Mélangeant tous les genres possibles, de la comédie au drame en passant par la SF futuriste, Mr Nobody est un morceau de pellicule assez peu identifiable, qui semble venir de partout, et donc de nulle part. Totalement déstabilisante, l’expérience est tout de même enrichissante à plus d’un titre. Tout d’abord parce que ce long métrage de près de deux heures trente recèle de très grands moments de cinéma. On est notamment fasciné par l’incroyable richesse visuelle de ce labyrinthe sensoriel où le spectateur doit abandonner tous ses repères traditionnels pour se laisser guider par un conteur démiurge. Ensuite, la profusion d’intrigues et de pistes narratives feraient pâlir de jalousie des auteurs aussi complexes que Julio Medem (on pense souvent à ces Amants du cercle polaire), Claude Lelouch ou encore Krzysztof Kieslowski (Le hasard propose un point de départ similaire). Décidant comme son personnage de ne faire aucun choix, l’auteur nous propose de suivre les multiples vies possibles du même personnage, au point de ne plus savoir où se situe la véritable identité de ce vieillard intrigant. Dans chaque vie évoquée se profilent des drames, des moments euphoriques et chaque choix finit invariablement par la mort programmée du protagoniste principal.

Malgré de nombreux instants poignants et dramatiques, la philosophie générale du film invite plutôt chacun à réfléchir à ce qui constitue l’essence de son existence. A chaque fois, l’amour, l’amitié et les relations familiales font l’objet de séquences tendres et sensuelles qui bouleversent au plus profond. Malgré un déluge d’effets stylistiques (...), la performance des acteurs n’est pas entamée et bon nombre d’entre eux nous livrent de belles prestations. Dans le rôle le plus déprimant, Sarah Polley excelle, tandis que le jeune couple d’ados formé par Toby Regbo et Juno Temple nous emporte dans la fraicheur de son amour juvénile avec un talent remarquable. (...) En l’état, Mr Nobody est un film inégal et tentaculaire qui a le mérite de nous offrir de très nombreux chocs cinématographiques. On ne peut pas en dire autant de nombreuses créations contemporaines.

  Source : http://www.avoir-alire.com/article.php3?id_article=11673
   
levif Rnews - Jean-François Pluijgers
 

La Mostra a découvert Mr Nobody, le nouveau film de Jaco Van Dormael. Autour des multiples vies possibles de Nemo Nobody, le cinéaste belge signe un conte philosophique doublé d'un film foisonnant atteignant par moments la pure magie. Treize ans après "Le huitième jour", c'est peu dire que le nouveau film de Jaco Van Dormael était fort attendu. Annoncé un temps à Cannes, "Mr Nobody" aura finalement eu les honneurs de la Mostra - le réalisateur ayant entre-temps retravaillé son montage, pour en livrer une version plus "dense", suivant ses propres termes. A l'arrivée, la réussite est incontestable, pour un conte foisonnant atteignant par moments la pure magie.

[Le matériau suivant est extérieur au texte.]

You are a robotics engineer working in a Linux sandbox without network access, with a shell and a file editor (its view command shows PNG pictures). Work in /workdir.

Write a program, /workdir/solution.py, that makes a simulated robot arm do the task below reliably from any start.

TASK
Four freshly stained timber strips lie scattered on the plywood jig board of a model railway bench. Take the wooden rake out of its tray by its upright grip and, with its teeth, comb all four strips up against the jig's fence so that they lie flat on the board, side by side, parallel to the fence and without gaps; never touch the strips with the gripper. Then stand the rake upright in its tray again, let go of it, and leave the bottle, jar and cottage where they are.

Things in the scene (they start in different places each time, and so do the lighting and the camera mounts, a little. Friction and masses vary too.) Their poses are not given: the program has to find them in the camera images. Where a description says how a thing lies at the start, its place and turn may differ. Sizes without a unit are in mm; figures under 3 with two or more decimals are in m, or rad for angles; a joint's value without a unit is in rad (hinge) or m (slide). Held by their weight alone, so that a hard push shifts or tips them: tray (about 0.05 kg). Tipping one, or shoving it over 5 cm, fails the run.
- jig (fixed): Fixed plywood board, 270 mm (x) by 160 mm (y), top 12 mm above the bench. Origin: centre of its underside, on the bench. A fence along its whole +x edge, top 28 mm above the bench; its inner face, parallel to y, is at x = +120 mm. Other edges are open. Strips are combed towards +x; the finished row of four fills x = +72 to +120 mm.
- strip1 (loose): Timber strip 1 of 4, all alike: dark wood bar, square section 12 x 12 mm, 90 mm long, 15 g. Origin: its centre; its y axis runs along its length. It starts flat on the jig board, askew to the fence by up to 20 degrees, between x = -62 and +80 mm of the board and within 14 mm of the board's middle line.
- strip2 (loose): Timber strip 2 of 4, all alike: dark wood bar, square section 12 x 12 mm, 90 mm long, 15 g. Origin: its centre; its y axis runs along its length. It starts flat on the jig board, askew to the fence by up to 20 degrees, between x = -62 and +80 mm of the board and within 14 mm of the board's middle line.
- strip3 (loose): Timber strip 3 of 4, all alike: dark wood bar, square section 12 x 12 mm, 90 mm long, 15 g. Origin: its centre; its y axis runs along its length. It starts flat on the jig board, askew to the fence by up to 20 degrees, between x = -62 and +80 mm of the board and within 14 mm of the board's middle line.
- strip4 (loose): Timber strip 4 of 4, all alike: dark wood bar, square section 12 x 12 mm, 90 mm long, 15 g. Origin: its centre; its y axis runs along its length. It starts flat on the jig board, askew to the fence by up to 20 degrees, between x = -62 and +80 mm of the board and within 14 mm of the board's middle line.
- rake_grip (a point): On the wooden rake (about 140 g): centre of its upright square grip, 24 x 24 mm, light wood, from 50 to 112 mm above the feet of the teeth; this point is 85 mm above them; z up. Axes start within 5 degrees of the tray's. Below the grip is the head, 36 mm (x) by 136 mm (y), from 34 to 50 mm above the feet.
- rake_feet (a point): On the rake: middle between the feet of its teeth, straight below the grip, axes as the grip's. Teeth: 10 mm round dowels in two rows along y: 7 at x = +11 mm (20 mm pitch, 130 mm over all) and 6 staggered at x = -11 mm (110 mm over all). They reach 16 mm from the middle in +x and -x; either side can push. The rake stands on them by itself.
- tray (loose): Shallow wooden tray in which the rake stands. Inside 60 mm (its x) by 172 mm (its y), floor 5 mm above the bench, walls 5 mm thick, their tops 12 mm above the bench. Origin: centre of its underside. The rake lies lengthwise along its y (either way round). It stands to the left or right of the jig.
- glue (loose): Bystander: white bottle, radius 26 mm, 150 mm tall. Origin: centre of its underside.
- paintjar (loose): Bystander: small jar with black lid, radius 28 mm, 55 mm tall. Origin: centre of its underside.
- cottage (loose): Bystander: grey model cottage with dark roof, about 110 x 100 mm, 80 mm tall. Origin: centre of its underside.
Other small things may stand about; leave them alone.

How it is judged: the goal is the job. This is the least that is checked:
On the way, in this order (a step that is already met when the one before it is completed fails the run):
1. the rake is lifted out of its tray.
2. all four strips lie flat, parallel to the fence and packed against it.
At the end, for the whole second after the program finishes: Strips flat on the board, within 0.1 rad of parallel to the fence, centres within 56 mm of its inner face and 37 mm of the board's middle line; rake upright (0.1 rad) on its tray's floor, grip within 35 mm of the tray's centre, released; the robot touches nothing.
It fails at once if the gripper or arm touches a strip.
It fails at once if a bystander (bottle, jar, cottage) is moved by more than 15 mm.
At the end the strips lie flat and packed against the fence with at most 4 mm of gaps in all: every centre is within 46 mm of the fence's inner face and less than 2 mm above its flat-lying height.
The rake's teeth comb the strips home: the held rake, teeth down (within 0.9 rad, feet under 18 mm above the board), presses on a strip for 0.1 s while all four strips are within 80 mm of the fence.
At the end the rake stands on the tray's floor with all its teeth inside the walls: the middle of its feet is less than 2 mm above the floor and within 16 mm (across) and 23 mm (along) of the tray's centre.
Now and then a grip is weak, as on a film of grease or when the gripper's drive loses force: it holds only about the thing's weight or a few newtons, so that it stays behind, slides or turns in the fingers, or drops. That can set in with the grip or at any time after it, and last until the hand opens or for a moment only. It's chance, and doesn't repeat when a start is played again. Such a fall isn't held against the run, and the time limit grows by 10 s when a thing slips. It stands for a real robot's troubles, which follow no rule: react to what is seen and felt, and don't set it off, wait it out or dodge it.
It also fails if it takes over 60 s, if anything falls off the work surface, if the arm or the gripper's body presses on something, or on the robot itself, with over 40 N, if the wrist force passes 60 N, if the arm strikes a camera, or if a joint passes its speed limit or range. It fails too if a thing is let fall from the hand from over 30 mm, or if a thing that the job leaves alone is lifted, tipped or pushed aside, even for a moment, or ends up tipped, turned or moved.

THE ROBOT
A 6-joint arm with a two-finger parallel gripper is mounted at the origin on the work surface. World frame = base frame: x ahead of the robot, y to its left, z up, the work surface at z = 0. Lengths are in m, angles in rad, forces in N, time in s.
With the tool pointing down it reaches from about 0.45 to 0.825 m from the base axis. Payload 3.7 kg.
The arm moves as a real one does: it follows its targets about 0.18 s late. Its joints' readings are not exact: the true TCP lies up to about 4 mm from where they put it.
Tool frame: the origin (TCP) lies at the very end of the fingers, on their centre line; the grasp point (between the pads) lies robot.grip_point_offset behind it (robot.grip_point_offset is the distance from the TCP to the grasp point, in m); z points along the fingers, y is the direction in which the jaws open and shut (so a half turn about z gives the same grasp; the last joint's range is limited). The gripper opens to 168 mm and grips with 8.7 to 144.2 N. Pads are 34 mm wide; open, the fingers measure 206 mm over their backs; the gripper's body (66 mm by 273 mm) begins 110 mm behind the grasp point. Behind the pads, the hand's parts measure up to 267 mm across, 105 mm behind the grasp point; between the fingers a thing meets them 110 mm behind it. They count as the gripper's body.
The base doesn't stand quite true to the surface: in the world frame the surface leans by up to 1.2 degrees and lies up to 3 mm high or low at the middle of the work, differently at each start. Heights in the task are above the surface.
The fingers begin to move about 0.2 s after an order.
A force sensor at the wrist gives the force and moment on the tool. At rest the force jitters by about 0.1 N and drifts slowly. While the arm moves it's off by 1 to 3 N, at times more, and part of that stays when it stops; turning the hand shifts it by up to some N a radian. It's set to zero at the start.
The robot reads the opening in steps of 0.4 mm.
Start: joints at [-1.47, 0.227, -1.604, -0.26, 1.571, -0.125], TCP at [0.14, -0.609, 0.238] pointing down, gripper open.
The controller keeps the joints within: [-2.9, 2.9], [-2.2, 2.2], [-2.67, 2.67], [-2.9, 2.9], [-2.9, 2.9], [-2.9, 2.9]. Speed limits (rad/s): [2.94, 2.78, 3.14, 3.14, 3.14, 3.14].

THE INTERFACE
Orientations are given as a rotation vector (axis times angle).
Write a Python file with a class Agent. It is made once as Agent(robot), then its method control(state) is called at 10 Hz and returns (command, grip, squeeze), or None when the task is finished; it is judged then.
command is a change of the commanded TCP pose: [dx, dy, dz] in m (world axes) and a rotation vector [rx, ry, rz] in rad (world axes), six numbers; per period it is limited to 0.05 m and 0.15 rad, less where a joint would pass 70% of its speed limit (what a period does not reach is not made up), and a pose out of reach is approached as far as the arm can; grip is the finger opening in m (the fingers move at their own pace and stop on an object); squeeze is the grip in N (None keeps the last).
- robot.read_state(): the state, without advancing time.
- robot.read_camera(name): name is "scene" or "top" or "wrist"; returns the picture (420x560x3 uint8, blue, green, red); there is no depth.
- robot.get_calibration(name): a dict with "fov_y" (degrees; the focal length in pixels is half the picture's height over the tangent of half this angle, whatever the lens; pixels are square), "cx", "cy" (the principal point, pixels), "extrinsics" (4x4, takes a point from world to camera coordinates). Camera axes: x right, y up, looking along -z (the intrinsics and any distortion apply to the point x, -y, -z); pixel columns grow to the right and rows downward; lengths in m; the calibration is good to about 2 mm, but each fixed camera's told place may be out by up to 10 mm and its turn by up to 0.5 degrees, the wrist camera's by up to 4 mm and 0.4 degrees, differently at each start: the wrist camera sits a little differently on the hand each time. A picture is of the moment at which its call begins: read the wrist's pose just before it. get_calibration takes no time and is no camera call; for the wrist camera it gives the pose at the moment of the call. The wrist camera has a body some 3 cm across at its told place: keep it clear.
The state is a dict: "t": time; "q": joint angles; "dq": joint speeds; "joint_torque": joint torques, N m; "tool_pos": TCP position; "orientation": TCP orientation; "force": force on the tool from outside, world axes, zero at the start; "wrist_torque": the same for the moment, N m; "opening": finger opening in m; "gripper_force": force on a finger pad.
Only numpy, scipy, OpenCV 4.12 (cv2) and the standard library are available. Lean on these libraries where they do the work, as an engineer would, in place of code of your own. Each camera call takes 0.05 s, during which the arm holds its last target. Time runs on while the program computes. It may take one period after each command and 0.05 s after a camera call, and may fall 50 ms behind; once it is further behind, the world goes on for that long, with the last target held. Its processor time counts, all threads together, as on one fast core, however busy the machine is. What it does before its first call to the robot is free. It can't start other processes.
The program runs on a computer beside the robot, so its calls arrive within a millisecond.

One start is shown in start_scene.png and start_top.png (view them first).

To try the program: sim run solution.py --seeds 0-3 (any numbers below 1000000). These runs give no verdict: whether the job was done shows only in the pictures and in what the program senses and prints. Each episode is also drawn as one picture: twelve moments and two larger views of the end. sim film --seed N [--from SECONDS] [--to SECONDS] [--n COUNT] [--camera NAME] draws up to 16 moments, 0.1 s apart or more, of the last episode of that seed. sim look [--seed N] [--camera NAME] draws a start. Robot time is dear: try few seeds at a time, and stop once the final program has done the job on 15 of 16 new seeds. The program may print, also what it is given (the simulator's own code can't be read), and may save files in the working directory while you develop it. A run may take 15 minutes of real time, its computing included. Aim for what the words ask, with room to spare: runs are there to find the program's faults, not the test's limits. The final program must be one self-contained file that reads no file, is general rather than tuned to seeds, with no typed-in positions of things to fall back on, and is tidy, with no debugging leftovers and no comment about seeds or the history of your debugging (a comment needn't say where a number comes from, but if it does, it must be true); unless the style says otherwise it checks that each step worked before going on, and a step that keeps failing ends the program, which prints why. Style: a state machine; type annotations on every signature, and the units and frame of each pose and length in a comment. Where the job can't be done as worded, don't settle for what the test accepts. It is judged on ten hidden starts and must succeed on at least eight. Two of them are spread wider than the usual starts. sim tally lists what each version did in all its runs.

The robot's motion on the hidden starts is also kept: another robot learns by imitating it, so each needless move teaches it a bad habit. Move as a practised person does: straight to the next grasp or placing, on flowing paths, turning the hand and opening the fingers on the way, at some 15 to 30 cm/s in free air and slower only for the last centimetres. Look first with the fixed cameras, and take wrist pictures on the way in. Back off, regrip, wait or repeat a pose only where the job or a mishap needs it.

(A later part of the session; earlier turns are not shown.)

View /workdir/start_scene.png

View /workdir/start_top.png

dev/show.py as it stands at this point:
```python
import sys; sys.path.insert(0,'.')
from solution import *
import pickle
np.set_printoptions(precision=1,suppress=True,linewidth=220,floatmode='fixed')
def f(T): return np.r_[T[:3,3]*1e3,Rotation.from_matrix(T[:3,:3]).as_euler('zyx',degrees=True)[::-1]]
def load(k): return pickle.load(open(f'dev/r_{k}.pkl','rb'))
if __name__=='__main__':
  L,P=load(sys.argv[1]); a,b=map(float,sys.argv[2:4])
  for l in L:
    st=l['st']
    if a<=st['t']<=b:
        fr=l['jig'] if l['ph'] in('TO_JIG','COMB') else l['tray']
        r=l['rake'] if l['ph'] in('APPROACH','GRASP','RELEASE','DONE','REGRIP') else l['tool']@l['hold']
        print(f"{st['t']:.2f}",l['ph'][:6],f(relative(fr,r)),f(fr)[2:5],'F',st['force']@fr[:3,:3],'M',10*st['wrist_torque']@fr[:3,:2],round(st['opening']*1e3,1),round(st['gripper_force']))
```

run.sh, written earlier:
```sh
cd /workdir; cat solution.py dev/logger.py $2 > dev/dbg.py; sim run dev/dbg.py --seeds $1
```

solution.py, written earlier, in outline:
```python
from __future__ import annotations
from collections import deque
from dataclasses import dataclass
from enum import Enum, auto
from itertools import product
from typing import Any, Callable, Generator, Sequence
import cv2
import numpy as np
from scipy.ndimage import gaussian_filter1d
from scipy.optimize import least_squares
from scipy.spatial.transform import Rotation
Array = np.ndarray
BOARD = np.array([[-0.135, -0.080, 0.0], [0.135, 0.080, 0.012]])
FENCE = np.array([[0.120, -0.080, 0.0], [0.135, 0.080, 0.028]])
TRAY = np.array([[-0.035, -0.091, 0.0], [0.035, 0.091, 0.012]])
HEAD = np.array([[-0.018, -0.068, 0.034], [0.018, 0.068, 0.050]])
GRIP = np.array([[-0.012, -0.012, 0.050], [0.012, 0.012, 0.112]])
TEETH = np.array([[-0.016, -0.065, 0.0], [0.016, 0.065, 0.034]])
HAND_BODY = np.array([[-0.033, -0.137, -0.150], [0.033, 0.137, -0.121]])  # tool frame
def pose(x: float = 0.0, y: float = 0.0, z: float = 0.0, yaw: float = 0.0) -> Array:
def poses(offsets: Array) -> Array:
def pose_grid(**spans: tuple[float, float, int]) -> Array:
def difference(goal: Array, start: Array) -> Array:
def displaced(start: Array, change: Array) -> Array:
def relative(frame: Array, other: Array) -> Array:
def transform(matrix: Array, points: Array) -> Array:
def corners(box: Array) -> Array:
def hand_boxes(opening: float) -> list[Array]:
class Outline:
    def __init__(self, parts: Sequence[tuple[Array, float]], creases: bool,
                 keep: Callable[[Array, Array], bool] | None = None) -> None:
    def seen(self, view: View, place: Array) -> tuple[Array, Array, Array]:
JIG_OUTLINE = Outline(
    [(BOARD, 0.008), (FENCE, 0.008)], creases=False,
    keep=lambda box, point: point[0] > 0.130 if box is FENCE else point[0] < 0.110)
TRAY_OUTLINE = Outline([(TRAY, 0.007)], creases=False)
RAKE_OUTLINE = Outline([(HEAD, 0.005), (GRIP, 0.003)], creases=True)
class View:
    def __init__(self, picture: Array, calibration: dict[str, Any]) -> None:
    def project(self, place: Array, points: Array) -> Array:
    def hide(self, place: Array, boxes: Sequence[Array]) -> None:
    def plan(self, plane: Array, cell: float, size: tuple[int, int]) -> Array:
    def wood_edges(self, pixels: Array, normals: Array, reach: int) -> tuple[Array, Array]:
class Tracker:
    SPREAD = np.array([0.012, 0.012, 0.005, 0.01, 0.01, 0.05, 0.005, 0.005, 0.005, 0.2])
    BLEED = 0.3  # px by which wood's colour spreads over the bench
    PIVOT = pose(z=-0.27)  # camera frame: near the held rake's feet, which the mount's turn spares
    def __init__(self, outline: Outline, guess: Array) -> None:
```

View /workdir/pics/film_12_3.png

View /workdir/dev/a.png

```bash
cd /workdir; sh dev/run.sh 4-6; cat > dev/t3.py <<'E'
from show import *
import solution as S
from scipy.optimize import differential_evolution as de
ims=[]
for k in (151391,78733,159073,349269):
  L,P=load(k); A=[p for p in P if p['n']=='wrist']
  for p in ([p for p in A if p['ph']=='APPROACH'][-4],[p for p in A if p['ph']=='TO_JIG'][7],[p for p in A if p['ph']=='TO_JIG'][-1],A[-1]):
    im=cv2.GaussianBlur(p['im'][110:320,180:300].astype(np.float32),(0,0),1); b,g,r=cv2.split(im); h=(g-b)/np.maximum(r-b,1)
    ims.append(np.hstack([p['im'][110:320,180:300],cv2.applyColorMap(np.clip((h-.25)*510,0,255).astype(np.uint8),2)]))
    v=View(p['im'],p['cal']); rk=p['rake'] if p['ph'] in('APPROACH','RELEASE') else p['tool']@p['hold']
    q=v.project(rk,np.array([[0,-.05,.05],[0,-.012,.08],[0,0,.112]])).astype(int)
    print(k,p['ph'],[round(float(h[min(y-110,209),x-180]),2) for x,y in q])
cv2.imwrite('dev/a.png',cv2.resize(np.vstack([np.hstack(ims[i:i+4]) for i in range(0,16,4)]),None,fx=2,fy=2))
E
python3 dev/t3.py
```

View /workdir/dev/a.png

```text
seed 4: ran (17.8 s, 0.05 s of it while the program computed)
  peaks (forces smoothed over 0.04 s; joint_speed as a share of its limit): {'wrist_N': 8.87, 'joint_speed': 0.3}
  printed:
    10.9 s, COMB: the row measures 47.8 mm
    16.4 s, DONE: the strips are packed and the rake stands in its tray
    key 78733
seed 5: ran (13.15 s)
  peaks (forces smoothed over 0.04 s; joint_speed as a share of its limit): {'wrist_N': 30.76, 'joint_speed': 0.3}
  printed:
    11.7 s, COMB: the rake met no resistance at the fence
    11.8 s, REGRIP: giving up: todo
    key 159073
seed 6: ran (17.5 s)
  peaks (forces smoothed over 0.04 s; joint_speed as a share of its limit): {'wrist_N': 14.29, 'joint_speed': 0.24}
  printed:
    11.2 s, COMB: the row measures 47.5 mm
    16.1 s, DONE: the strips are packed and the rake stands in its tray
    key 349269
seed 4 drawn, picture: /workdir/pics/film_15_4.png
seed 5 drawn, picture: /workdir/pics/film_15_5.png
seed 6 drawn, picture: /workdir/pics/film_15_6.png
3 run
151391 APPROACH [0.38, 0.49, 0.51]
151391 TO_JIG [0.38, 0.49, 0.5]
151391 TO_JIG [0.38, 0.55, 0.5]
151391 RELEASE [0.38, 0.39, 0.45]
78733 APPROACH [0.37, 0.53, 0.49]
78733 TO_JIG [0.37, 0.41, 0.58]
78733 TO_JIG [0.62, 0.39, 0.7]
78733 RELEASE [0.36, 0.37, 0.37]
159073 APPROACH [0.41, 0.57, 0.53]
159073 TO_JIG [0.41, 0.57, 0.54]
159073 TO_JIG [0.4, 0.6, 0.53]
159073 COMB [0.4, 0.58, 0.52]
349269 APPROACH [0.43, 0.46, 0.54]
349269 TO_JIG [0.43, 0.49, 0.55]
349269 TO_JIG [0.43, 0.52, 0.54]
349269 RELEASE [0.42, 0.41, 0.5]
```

S'il fallait tenter d'en résumer l'histoire, on dirait que "Mr Nobody" raconte la vie, ou plutôt les vies de Nemo Nobody (Jared Leto), alors que ce dernier en rassemble les souvenirs dans un monde futur où, âgé de 118 ans, il est le dernier humain mortel. Cette existence, qu'il raconte par bribes, elle est guidée par les choix qu'il pose, ou plutôt ne pose pas - ce qui l'amène à connaître sous nos yeux plusieurs destins parallèles, comme une multitude de possibles. On mesure là l'ambition du propos, pour un film en forme de fable qui adopte une mécanique spéculative afin de questionner l'existence et différents concepts philosophiques. Ce, tout en se révélant un émerveillement visuel de chaque instant, Van Dormael laissant libre cours à une imagination débridée pour garnir son propos de diverses trouvailles et autres audaces de mise en scène.

On peut, à moult égards, parler de film somme, une oeuvre toute personnelle et réminiscente de "E Pericoloso Sporgersi" et "Toto le héros", non sans s'inscrire aussi, par son concept, dans un univers voisin de celui de "The Truman Show" ou "Eternal Sunshine of the Spotless Mind". Si la complexité du propos, couplée à un montage éclaté venu en restituer la dimension aléatoire, a d'ailleurs pu dérouter certains spectateurs, le film a toutefois suscité un large enthousiasme. "Mr Nobody" apparaît, il est vrai, pratiquement inépuisable; sa mélodie singulière, comme celle de "Mr Sandman", la porte d'entrée de cet univers enchanté, accompagne le spectateur bien au-delà de la projection.